Bitter Sixteen

Home > Other > Bitter Sixteen > Page 8
Bitter Sixteen Page 8

by Stefan Mohamed


  On the first Friday back after Christmas I was in the playground, sitting on my bench and reading The Rules of Attraction. There was a small crowd a few metres away made up of boys and girls from various years, all standing in a circle around two sixth formers who were freestyling. I listened with half an ear. They were quite good. One (Wayne, possibly?) was dissing the other because of his lacklustre performance as Dandy Dan in Bugsy Malone, which was pretty tame when you consider how heated and personal the battles get in real places. When Wayne had finished, his opponent – Doug? – stepped forward and launched into a tirade of rhymes that insulted Wayne’s clothes, his haircut, his poor standard of homework, his bad luck when it came to women, his house, his possessions, his parents, his taste in music and the spot on his nose. When he’d finished the crowd erupted in cheers and the two boys shook hands and started to wrestle.
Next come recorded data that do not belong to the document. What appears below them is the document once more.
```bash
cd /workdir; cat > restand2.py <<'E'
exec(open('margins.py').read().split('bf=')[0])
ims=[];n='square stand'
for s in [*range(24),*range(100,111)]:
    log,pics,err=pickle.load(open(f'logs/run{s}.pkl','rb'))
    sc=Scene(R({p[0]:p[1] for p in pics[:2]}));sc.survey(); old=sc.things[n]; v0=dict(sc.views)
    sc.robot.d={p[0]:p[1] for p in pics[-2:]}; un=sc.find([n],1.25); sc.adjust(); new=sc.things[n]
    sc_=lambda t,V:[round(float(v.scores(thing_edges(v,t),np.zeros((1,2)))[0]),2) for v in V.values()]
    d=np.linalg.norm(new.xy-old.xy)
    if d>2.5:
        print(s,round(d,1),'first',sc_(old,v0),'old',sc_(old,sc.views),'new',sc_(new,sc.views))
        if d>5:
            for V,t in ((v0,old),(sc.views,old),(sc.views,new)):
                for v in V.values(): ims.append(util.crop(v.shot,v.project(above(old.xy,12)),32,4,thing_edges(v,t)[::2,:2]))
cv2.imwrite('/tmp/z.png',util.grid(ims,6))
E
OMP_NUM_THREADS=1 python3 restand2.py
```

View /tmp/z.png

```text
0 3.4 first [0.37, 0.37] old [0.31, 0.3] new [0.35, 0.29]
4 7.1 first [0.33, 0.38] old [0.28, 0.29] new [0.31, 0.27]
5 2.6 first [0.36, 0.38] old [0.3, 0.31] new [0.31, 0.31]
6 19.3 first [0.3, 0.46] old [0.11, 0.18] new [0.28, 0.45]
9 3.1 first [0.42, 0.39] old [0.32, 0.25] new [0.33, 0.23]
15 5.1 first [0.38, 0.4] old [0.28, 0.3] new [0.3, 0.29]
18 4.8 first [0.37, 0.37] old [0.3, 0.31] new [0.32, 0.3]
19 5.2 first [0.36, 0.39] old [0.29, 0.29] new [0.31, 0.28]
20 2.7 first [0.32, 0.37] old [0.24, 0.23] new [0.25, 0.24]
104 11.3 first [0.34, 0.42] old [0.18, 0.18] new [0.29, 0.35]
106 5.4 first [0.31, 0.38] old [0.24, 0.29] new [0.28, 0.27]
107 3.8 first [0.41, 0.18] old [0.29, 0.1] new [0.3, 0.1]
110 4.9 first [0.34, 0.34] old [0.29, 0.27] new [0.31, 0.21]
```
I switched off at that point and lost myself in my book.

  The next lesson was Chemistry, and as usual I sat on my own at a desk at the back paying no attention, drawing zombies in my exercise book. Mr Jones Chemistry had always affected the disposition of someone who knows an awful lot about their chosen subject but isn’t particularly interested in communicating his knowledge to younger generations, and as spokesperson for the younger generation this suited me fine, as I had no plans to ever need the secrets of molecular bonding for anything. I quickly drifted away, lacking even the energy to mess with the blinds or snap chalk, the atmosphere was that oppressively dull.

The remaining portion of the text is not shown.